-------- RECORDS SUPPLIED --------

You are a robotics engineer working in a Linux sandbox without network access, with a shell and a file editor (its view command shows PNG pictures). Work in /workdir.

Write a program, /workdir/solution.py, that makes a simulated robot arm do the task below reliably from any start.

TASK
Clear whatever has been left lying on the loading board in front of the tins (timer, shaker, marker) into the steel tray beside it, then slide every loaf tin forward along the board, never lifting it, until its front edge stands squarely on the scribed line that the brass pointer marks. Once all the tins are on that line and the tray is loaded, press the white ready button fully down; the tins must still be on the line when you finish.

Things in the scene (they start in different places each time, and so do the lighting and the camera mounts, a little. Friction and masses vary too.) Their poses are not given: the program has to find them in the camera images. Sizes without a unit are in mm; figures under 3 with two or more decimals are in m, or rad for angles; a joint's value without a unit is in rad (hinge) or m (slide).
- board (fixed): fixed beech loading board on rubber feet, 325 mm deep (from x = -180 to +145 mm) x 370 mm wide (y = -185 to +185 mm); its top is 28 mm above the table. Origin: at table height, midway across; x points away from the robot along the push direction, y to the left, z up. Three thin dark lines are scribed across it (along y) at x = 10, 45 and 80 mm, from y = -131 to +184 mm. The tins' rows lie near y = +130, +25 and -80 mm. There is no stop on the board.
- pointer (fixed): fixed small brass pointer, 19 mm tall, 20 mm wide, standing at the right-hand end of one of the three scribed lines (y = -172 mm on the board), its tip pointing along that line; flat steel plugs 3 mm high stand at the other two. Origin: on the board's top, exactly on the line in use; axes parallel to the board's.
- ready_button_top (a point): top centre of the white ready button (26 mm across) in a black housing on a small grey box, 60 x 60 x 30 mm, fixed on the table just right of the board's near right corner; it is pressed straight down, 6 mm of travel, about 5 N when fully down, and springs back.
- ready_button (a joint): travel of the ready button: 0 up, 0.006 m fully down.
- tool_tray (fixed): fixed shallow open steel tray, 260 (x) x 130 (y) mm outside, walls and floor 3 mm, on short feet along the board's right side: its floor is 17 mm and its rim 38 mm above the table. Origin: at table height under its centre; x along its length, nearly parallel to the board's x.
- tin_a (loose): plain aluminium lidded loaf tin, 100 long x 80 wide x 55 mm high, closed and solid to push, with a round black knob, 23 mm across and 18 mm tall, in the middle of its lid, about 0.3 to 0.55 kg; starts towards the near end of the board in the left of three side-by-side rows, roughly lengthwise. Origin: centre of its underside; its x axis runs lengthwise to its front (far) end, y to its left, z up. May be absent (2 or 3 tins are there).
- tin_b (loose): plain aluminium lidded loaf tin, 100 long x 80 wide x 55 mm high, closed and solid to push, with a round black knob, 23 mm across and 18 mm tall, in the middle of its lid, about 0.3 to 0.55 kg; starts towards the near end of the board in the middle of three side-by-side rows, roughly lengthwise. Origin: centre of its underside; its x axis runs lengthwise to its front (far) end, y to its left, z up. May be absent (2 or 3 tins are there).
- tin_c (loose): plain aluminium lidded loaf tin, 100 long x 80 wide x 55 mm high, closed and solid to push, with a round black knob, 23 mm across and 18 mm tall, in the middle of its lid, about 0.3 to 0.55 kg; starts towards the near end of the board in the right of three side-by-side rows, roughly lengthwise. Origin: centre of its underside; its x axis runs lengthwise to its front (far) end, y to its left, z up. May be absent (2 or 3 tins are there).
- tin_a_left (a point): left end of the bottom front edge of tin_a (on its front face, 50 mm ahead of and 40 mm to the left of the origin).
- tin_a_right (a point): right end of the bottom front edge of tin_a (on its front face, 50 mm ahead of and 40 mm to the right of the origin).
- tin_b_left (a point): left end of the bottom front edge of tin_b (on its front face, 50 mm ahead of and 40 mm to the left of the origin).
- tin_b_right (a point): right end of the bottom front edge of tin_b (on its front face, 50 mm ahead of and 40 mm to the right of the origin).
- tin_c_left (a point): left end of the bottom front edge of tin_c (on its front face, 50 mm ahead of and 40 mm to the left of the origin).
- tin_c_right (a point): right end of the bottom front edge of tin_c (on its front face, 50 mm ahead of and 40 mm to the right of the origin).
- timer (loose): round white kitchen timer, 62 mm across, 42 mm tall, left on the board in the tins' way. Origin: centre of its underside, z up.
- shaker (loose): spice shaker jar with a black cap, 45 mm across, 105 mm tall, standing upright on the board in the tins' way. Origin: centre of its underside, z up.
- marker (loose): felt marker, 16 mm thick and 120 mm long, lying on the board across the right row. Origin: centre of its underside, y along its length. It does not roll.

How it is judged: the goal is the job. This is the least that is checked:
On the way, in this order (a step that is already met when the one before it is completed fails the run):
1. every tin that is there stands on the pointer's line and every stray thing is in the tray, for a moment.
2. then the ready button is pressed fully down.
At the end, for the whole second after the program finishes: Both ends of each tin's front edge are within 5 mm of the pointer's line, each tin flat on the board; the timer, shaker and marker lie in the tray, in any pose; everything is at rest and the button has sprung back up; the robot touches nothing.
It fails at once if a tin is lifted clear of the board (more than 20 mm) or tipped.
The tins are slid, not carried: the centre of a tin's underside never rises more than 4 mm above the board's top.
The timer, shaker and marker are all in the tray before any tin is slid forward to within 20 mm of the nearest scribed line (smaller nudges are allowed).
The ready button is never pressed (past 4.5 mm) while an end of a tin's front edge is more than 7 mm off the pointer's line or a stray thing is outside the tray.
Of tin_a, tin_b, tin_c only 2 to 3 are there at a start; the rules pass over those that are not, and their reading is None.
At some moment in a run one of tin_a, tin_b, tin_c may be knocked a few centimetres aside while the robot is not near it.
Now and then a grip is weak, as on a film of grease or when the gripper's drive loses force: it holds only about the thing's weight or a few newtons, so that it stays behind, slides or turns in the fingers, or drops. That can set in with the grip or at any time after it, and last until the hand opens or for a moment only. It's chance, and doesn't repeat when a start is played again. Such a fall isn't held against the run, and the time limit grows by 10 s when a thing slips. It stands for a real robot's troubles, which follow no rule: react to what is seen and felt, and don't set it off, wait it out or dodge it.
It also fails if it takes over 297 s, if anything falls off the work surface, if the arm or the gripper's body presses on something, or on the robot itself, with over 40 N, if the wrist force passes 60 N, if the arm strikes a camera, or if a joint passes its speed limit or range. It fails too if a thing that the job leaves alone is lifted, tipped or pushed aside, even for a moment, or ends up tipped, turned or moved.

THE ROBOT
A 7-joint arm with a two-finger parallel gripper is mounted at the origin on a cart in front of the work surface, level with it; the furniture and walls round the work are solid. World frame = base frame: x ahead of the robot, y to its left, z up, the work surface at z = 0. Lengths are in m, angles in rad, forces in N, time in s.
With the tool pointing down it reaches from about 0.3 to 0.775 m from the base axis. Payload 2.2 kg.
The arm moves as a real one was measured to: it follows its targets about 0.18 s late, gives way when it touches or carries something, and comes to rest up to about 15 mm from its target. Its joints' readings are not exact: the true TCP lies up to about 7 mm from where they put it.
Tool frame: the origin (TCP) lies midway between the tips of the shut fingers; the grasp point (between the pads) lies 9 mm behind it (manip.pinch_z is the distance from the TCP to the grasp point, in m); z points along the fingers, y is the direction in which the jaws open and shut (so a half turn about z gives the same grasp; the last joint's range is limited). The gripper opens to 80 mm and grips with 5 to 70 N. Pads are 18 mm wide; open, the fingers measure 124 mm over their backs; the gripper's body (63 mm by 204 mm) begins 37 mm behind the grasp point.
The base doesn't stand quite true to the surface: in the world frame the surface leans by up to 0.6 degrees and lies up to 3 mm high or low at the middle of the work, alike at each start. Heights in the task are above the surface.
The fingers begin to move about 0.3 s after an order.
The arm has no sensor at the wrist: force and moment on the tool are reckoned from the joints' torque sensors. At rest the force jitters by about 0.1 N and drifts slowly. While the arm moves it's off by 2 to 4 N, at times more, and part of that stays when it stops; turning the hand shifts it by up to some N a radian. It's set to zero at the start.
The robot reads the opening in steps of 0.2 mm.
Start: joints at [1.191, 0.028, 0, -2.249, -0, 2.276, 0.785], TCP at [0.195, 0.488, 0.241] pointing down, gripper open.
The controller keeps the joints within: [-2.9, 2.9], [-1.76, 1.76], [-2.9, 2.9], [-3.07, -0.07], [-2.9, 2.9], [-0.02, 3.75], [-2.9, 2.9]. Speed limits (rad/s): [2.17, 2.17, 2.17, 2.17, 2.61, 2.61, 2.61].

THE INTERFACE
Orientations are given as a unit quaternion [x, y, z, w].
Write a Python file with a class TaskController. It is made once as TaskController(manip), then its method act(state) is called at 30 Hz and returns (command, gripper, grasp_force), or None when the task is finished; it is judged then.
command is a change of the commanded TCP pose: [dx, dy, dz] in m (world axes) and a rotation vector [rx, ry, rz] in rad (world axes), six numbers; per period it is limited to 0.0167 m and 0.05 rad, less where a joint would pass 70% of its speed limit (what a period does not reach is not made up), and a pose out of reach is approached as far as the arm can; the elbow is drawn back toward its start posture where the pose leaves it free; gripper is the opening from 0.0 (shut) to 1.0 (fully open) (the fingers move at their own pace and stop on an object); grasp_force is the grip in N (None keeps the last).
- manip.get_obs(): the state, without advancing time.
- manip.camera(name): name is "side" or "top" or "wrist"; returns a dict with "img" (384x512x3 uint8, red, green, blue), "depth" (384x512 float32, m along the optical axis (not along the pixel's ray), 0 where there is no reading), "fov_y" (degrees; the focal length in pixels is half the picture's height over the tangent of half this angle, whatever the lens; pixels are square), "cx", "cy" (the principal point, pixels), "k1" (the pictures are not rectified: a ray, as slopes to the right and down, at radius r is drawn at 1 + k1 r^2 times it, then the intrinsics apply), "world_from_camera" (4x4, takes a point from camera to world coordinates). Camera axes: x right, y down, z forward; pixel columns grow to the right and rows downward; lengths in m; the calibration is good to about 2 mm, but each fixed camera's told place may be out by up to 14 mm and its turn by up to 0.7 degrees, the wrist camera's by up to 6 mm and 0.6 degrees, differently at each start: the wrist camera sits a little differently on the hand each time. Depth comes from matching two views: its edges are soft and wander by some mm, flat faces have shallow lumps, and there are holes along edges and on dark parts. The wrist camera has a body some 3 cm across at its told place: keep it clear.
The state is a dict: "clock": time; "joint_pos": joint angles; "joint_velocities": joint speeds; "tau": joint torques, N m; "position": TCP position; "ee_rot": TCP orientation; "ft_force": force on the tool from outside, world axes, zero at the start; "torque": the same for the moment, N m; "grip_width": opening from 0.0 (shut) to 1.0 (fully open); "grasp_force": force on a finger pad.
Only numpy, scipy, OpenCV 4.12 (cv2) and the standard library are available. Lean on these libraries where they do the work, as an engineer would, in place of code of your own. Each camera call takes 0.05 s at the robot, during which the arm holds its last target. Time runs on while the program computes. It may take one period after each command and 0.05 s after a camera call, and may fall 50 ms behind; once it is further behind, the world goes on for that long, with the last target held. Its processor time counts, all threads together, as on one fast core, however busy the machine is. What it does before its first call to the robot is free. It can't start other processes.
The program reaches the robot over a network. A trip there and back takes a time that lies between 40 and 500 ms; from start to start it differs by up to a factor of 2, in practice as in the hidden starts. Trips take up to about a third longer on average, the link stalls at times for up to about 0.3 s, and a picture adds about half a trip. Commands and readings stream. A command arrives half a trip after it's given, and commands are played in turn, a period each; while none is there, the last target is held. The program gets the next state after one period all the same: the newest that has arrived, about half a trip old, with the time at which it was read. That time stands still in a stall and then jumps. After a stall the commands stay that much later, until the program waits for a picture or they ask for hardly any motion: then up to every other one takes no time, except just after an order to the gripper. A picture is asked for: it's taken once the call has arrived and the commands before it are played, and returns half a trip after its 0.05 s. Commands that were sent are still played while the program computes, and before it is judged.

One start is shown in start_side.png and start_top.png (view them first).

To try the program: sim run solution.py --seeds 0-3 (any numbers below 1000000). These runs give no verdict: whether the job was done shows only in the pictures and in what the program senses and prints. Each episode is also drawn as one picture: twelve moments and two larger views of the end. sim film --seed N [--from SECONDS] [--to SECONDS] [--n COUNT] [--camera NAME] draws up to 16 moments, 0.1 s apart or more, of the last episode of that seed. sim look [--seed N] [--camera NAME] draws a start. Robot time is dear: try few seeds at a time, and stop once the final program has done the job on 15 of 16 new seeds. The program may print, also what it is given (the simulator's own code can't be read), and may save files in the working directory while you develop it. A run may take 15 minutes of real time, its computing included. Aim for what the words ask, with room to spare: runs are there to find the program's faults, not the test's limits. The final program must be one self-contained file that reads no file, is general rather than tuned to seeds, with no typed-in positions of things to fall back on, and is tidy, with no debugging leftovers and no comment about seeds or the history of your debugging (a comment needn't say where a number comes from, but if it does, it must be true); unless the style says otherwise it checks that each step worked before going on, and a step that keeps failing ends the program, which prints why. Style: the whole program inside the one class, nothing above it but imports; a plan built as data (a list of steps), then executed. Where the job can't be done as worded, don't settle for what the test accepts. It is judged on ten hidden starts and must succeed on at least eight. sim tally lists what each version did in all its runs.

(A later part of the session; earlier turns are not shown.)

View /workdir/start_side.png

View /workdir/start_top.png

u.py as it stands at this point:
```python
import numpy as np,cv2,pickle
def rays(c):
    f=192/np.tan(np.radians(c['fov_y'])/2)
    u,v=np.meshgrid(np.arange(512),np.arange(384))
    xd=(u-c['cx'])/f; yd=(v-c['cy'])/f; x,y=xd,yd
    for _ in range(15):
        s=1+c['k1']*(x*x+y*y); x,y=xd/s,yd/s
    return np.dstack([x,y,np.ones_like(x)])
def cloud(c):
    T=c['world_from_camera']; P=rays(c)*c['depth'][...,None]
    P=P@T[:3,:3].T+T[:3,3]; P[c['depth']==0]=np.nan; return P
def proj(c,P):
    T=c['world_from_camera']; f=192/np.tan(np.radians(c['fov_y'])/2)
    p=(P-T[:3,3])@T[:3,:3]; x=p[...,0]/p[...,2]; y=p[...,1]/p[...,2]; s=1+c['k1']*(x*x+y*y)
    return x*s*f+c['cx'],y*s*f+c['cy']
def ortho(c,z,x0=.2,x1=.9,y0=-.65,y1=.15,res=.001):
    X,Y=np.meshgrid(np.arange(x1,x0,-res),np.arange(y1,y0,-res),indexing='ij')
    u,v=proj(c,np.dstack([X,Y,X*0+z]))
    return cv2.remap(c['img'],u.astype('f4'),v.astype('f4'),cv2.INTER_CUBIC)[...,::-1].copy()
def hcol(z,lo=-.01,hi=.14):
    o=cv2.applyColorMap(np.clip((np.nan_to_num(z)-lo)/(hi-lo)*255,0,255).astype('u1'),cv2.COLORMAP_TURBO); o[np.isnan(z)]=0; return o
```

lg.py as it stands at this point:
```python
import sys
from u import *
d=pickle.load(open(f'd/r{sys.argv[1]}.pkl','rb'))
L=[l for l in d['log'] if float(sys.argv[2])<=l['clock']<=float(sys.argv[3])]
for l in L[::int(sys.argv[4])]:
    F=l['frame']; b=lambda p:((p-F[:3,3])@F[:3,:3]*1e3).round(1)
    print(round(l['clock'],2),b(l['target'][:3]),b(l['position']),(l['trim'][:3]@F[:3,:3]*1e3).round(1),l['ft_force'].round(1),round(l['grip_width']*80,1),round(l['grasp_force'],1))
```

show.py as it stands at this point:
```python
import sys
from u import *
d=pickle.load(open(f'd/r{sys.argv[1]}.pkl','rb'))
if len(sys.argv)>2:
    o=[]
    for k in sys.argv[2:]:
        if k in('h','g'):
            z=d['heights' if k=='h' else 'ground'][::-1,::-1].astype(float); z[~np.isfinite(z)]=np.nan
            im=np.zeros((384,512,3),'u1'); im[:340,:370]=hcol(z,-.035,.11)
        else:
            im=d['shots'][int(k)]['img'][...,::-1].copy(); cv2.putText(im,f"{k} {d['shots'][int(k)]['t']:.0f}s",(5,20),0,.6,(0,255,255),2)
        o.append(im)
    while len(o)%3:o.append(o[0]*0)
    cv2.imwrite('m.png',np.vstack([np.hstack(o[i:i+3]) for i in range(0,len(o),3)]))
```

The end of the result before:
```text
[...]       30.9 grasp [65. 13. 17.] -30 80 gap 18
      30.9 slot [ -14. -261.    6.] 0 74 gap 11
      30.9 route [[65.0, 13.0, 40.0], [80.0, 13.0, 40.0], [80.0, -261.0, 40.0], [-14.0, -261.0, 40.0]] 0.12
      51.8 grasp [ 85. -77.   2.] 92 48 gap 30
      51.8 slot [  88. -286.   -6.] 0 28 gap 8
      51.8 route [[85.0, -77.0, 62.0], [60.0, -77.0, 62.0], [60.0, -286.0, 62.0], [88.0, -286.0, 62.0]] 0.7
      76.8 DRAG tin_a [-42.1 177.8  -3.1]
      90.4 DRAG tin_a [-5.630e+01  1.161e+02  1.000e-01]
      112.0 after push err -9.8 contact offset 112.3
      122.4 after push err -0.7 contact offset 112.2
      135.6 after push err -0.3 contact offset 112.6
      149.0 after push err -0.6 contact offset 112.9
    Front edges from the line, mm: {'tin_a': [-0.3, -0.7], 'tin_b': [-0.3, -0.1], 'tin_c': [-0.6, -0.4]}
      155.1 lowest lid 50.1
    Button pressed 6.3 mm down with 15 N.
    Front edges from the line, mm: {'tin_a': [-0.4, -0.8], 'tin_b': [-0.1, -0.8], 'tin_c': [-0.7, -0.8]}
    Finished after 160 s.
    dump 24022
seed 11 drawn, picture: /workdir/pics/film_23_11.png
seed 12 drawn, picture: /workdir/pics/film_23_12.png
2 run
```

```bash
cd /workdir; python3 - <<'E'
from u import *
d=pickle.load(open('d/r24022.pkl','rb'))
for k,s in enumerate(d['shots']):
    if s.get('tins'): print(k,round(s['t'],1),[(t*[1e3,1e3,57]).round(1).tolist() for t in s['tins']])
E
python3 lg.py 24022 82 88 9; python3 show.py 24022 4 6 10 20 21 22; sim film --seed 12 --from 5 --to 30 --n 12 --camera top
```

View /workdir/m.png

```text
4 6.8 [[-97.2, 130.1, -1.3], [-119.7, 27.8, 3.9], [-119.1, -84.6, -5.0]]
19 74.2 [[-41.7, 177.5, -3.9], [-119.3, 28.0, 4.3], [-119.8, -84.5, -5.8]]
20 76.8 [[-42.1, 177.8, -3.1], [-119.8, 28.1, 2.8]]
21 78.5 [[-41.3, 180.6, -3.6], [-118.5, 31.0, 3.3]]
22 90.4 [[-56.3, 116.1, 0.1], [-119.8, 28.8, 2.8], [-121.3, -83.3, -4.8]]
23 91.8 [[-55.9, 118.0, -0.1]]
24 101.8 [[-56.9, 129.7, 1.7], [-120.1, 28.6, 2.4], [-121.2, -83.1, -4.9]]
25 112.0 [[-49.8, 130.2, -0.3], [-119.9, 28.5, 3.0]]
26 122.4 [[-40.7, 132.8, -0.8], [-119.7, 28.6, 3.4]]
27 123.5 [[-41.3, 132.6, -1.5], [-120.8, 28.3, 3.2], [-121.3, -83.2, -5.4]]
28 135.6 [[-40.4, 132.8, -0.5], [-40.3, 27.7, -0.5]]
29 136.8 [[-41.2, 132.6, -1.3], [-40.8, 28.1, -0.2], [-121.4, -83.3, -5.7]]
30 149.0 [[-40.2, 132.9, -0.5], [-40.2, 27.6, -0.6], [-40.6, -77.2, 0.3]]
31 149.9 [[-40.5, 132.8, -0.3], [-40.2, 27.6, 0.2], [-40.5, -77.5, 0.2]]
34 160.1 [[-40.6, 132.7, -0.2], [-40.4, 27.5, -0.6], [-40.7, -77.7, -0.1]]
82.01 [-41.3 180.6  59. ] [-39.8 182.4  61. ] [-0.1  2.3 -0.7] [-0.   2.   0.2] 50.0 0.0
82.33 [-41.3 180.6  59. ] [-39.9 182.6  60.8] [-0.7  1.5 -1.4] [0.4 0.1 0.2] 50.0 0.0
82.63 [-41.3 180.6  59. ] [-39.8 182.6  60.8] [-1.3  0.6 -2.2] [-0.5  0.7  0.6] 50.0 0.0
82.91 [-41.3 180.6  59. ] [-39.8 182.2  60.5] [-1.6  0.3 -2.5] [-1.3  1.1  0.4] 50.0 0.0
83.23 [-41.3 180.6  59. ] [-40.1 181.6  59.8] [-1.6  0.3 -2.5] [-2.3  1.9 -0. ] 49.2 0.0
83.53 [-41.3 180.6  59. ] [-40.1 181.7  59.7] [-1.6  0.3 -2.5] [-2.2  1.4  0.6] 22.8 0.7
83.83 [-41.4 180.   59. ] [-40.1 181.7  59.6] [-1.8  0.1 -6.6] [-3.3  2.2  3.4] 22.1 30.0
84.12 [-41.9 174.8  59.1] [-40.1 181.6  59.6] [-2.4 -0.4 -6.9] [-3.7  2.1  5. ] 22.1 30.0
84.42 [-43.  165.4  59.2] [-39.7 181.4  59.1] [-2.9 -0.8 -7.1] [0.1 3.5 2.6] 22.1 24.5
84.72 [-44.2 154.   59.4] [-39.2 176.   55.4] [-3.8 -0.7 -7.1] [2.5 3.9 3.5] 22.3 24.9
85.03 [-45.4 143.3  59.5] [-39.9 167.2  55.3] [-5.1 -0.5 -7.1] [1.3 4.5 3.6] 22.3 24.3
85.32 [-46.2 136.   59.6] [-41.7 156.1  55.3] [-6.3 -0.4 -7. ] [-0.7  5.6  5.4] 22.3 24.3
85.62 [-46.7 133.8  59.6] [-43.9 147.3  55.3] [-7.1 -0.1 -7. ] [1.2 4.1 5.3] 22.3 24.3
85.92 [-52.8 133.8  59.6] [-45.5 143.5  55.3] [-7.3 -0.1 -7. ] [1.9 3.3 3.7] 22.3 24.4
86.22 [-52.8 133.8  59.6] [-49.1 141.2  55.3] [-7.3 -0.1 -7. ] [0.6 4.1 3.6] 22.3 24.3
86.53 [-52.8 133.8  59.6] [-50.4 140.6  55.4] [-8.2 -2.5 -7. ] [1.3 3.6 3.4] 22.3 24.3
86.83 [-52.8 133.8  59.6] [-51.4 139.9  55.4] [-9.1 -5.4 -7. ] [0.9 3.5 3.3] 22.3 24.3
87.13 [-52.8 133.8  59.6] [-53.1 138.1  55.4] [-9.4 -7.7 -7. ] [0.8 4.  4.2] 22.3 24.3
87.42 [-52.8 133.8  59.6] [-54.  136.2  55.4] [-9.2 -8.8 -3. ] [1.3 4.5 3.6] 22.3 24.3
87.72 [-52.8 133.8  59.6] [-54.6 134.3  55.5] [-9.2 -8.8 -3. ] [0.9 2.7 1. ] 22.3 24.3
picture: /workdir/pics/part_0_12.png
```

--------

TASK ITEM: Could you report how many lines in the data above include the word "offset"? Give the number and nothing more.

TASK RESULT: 4